Here’re some storage ideas for creating a smooth filing system:

  • Create a meeting folder – Put all “items to be discussed” in there along with items that need to be handed off, reports that need to be given, etc. It’ll help you be prepared for meetings and save you stress in the even that a meeting is moved up.
  • Create a WOR folder – So much of our messy papers are things that are on hold until someone else responds or acts. Corral them in a WOR (Waiting on Response) folder. Check it every few days for outstanding actions you may need to follow-up on.
  • Storage boxes – Use inexpensive storage boxes to keep archived files and get them out of your current file space.
  • Magazine boxes – Use magazine boxes or binders to store magazines and catalogs you really want to store. Please make sure you really need them for reference or research, otherwise recycle them, or give away.
  • Reading folder – Designate a file for print articles and documents you want to read that aren’t urgent.
  • Archive files – When a project is complete, put all of the materials together and file them away. Keep your “working folders” for projects in progress.
  • File weekly – Don’t let your filing pile up. Put your papers in a “To File” folder and file everything once a week.
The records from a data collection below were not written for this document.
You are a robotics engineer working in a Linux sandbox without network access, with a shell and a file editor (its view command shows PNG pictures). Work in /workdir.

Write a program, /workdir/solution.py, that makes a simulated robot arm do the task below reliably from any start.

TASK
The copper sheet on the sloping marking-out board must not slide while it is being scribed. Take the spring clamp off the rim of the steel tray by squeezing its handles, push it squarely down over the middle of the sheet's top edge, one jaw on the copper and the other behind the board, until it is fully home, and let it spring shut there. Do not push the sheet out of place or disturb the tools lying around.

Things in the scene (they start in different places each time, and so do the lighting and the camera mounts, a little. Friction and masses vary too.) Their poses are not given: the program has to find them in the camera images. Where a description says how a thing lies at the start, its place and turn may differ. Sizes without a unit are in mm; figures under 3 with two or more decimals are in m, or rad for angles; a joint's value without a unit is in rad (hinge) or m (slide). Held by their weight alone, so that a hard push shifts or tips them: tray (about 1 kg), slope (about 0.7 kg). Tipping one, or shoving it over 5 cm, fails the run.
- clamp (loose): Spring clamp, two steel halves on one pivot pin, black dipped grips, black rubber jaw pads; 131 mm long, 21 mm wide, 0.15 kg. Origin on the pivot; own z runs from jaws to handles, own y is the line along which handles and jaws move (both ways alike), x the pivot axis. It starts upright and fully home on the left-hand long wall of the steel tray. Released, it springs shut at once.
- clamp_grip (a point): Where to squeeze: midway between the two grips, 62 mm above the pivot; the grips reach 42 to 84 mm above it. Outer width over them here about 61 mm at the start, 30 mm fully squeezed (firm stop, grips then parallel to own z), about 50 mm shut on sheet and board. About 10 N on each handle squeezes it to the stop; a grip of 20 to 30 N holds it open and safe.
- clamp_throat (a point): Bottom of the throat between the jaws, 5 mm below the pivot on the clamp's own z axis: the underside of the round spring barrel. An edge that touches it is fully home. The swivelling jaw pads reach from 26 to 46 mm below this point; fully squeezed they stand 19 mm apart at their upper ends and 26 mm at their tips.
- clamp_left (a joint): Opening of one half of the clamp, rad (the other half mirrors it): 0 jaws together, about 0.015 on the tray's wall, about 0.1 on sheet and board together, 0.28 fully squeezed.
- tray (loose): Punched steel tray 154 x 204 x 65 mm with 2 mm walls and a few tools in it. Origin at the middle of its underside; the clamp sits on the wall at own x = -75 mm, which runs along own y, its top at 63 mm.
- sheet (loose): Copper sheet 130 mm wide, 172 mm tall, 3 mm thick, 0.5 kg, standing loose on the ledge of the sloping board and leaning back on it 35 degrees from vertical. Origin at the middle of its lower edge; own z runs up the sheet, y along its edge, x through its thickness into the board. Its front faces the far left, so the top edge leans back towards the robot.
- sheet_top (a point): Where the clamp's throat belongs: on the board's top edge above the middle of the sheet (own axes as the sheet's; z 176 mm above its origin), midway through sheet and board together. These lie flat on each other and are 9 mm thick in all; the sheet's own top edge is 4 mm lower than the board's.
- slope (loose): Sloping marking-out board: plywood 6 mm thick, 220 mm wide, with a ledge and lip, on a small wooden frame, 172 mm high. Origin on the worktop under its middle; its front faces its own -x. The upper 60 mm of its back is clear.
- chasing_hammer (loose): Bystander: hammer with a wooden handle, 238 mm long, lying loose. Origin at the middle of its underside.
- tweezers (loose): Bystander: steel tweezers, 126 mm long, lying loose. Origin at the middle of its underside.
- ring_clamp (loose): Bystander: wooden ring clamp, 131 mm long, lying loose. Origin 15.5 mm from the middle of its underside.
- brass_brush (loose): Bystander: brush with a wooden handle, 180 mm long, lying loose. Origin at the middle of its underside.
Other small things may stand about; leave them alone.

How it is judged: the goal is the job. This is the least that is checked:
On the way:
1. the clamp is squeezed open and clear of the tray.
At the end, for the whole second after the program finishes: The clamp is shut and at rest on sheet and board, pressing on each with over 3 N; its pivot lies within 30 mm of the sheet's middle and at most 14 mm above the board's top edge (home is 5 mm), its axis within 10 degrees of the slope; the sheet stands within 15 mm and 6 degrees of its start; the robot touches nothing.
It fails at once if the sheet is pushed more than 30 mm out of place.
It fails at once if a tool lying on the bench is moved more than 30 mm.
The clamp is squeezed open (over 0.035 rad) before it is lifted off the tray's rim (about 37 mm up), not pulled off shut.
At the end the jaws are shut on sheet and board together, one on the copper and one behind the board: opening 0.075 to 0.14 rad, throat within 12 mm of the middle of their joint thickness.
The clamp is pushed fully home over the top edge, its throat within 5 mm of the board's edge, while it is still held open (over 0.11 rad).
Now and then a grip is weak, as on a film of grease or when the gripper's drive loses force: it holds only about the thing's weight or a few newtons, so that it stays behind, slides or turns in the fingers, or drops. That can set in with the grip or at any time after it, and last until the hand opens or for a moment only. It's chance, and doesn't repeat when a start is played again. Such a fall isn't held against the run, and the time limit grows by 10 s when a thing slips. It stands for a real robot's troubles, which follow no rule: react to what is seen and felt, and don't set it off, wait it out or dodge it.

Learn more tips on organizing your files here: How to Organize Your Files for Better Productivity

7. Clear off Your Desk

Remove everything, clean it thoroughly and put back only those items that are essential for daily use.

If you have difficulty declutter stuff, this Declutter Formula will help you throw away stuff without regretting later.

8. Organize your Desktop

Now that you’ve streamlined your desktop, it’s a good idea to organize it.

Use desktop organizers or containers to organize the items on your desk. Use trays for papers, containers for smaller items.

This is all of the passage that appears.